Kelsa had watched the inspectors too, waiting in line at border stations. If the driver didn't act nervous, they didn't look hard.
Of course, they didn't have to.
"The scanner would spot me," she said. "It's mostly set to look for chemicals and chemical weapons. Drugs, nuclear reactives, all sorts of things. But it would pick up a human's biomass and heat source with no trouble. So that won't work."
She was torn between relief—she didn't really want to run the border—and worry. Would the next idea he came up with be even worse?
"I thought about that too," Raven told her. "Would it pick up your presence, your biomass, as you call it, if you were lying on top of a horse?"
***
He switched back into Raven form to scout ahead, while Kelsa waited in a thicket of trees watching people move casually around the distant trailers.
Several people loaded their horses and left. One of the departing trailers had Canadian plates, which made Kelsa wonder what Raven was waiting for. But soon after that he flapped onto his favorite perch, let out a croak, then swooped away toward the trailers.
There was no one visible now.
Kelsa punched in the start code, deeply grateful for the electric motor's quiet hum. The tires rolling over the asphalt made more noise than the motor did.
The trailer on which Raven had perched had a horse in one of the two stalls, with nothing but a net across the back to hold it in. Kelsa rode her bike into the other stall, bumping gently over the low sill. If someone was watching the yard's security cameras and came dashing out to stop her, Kelsa would probably have time to back out and ride away. Her helmet would conceal her face, and the tape still disguised the real number on her license plate.
One of the disadvantages of computer security
was that only the places they really needed to keep secure had human guards, who actually watched the monitors. Arenas like this hosted all sorts of events; their security computers were almost certainly programmed to accept a bike being loaded into a trailer as a normal event.
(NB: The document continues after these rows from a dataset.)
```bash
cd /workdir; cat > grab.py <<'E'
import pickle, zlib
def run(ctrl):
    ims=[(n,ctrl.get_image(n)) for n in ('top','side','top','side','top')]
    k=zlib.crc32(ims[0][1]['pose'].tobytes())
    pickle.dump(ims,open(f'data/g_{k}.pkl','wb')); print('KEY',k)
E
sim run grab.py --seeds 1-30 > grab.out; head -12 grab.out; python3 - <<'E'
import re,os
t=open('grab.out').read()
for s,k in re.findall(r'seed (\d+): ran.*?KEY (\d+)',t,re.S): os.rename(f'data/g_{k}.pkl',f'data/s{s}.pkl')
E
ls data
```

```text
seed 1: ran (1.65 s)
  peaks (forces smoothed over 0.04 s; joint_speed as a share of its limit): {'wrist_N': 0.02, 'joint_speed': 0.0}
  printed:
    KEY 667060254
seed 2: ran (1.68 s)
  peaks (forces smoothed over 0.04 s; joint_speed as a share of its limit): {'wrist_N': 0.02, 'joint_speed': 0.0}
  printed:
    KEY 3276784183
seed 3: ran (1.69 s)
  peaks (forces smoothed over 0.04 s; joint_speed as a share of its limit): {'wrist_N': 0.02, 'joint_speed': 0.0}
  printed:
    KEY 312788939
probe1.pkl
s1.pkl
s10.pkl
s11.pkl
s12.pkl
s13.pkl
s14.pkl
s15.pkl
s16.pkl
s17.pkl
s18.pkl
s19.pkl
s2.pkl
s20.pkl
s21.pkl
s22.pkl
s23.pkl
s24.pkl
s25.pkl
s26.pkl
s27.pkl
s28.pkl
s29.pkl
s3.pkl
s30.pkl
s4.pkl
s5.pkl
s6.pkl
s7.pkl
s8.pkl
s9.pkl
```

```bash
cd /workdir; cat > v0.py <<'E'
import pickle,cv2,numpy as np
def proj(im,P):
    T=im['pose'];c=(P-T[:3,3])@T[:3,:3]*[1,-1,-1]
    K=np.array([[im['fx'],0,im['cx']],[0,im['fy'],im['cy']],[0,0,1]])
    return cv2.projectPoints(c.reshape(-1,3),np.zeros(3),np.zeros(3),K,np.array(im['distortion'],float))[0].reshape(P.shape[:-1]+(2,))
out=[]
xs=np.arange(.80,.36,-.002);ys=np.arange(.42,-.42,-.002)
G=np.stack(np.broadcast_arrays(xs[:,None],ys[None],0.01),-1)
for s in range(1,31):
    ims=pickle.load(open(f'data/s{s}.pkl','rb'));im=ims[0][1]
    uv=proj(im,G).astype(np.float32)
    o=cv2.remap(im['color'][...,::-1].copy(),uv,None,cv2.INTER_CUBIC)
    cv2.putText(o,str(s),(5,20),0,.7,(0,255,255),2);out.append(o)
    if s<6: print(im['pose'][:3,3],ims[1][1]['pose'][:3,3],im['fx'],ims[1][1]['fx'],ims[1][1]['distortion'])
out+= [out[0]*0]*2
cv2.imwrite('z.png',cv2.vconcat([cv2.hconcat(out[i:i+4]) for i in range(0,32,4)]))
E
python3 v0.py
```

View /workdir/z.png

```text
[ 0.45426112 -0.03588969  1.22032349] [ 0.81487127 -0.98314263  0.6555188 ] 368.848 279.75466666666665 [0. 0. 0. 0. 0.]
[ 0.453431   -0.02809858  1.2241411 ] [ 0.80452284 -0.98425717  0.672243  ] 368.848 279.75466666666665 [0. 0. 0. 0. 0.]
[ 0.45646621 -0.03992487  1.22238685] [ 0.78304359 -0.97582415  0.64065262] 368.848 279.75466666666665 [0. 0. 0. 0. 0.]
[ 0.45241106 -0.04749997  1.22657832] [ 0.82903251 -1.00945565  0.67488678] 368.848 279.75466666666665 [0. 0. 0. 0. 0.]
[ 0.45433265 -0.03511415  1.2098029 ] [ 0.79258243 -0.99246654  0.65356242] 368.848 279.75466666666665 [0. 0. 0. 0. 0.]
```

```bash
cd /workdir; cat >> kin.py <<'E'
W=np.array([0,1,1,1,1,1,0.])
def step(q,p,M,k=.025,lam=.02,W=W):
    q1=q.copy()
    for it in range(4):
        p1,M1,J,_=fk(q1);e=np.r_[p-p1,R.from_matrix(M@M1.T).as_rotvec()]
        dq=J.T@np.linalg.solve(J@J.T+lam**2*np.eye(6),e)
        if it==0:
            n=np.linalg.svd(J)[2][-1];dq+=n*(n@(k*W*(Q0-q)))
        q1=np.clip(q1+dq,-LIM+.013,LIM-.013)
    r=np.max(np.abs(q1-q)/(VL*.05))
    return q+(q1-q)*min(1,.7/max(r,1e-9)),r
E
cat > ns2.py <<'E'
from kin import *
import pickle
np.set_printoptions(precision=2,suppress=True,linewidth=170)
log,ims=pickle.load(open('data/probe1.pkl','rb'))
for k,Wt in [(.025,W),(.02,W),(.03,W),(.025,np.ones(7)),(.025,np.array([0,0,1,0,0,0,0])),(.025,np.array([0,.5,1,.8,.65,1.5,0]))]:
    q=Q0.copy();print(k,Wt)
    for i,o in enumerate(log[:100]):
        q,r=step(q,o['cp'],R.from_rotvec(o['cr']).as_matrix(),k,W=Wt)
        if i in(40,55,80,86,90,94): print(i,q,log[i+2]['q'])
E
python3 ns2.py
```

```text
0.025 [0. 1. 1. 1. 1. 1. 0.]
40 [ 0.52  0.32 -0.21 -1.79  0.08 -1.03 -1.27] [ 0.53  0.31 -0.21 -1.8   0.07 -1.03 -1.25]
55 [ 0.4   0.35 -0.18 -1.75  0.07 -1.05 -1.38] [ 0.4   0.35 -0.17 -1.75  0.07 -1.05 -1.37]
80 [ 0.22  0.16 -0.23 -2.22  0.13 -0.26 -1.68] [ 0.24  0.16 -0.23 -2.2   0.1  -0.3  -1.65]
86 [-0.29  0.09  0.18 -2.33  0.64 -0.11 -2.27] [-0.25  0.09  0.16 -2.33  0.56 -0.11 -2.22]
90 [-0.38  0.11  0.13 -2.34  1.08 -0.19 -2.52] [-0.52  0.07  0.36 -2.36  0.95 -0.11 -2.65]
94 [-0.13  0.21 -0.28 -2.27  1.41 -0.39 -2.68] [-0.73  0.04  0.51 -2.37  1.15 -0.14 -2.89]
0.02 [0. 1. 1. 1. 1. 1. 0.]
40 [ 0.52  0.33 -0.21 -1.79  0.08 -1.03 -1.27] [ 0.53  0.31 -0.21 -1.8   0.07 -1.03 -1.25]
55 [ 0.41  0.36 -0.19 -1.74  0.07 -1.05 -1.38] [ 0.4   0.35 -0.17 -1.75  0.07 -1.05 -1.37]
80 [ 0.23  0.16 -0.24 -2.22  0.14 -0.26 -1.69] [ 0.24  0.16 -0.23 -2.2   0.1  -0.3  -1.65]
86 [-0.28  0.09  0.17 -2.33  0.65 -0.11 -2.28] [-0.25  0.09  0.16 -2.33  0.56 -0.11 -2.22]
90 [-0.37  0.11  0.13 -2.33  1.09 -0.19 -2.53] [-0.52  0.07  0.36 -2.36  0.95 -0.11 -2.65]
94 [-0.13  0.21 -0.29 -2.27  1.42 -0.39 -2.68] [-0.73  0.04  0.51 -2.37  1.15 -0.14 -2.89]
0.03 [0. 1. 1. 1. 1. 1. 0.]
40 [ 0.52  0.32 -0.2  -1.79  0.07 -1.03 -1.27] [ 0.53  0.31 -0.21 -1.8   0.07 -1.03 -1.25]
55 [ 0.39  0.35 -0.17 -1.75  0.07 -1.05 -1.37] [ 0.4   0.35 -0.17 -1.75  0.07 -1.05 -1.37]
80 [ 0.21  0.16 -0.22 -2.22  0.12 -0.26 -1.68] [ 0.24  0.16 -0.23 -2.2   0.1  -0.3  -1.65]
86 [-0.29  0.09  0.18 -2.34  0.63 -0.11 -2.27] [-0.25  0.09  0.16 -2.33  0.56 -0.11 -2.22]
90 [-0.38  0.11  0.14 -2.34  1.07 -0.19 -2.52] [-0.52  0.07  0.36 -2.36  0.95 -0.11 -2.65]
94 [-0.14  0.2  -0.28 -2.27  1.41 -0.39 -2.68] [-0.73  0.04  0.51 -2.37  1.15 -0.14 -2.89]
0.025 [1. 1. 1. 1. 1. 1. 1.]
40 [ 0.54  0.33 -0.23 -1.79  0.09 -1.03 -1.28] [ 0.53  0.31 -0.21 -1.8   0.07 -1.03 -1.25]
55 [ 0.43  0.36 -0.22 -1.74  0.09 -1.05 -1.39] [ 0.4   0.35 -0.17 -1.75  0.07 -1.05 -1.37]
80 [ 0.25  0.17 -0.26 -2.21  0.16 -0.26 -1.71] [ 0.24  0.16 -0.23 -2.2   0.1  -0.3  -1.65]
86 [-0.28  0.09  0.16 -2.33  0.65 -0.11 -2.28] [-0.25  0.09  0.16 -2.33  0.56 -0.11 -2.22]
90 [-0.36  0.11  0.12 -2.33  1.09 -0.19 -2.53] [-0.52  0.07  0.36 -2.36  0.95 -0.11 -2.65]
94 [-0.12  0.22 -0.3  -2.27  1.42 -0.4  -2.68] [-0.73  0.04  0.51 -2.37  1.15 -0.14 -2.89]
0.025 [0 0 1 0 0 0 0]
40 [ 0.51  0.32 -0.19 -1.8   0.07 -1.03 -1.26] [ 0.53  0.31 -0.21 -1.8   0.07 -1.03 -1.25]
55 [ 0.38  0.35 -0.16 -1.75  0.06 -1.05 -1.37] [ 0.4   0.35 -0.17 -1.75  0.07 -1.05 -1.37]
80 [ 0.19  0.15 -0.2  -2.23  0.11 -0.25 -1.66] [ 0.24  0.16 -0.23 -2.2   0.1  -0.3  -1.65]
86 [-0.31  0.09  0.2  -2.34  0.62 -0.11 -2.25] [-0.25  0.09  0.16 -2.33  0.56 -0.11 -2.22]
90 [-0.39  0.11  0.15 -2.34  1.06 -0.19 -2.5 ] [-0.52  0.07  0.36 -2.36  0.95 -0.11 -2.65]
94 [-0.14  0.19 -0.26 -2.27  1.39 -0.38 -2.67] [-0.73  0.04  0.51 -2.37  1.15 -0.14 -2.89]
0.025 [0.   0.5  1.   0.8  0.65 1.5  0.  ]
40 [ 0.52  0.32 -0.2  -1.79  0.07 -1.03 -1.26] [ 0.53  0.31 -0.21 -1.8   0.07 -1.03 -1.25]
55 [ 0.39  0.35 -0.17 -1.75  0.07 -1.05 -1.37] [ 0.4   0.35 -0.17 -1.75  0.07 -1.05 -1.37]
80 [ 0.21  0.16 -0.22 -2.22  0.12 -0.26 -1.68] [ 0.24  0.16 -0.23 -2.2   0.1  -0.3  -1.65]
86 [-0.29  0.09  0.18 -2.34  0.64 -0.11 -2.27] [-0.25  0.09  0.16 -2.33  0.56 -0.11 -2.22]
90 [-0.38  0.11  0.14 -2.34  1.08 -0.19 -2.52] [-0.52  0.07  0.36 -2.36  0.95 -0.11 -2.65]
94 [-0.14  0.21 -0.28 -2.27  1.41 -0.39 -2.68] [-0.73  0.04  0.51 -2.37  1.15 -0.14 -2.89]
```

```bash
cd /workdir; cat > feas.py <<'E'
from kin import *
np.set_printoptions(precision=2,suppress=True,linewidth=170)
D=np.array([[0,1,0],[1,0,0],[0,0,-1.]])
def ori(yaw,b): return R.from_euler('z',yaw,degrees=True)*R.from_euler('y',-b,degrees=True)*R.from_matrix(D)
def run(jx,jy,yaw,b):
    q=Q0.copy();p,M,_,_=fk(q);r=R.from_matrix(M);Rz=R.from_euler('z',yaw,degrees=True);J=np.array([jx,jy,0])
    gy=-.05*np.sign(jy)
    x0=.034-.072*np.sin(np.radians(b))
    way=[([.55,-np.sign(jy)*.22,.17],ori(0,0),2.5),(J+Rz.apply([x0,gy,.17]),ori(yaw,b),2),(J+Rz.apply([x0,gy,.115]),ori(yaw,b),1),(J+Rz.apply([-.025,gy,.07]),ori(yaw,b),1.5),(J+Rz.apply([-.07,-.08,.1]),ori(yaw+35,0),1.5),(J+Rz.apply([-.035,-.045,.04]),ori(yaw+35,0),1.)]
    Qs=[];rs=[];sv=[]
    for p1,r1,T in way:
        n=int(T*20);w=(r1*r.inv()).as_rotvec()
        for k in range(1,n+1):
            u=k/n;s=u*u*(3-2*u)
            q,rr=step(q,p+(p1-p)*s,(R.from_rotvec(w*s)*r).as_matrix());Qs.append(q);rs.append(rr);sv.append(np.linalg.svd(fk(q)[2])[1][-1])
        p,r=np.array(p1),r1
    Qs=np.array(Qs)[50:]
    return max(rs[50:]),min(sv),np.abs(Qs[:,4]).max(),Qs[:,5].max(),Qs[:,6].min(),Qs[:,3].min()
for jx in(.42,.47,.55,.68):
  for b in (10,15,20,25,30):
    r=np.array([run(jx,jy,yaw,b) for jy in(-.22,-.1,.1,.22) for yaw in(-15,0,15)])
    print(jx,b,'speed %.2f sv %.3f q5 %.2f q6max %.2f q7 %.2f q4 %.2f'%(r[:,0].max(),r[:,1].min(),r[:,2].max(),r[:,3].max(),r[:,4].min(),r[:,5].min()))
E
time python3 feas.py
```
"But the driver will have to close up the back before he leaves," Kelsa told the huge bird as it hopped awkwardly inside. "He'll see the bike."
She looked over at the horse, a big bay who didn't seem to be disturbed by her presence or the bike. It pranced and rolled its eyes when Raven began to shift, but that was all.
"Suppose he has another horse to put in here?" Kelsa added. "And that's why they haven't left yet."
Several long moments passed. Kelsa was beginning to get impatient when Raven finally said, "See those hay bales? Whoever owns this trailer only uses this side for storage."
When she looked at the end of the compartment, it was clear that Raven was right. The stall next door, where the horse now stood quietly, had smooth wooden walls. The walls on this side of the central divider were studded with hooks and nails, from which hung all the mysterious paraphernalia Kelsa assumed was necessary for horses. The only hay in the horse's stall was a few wisps in the raised manger, and under that manger was an enclosed space that might be big enough to conceal her bike.
Kelsa and Raven hauled out a half-full sack of grain and several chests and bags containing who-knows-what, but they managed to make enough space for her bike and wheeled it in.
They were tucking a plastic tarp over the protruding curve of the back wheel when Raven froze, listening. Once the plastic stopped rustling Kelsa heard it too: footsteps on the asphalt, coming nearer.
Raven pushed her down into the narrow space behind the bales, then struggled in beside her.
"What about the chests?" Kelsa whispered urgently. "Won't he see—"
She felt the tension in the warm muscular body lying so close to hers. Could Raven control the mind of whoever owned this trailer? Make him see what he expected to see?
Raven had said it took concentration as well as power, so Kelsa kept quiet and still.
The footsteps stopped, very near. A long rattle vibrated through the floor beneath her and the light dimmed. A couple of clanks latched the back of the trailer closed, but Kelsa didn't let herself relax till the trailer levitated off the pavement.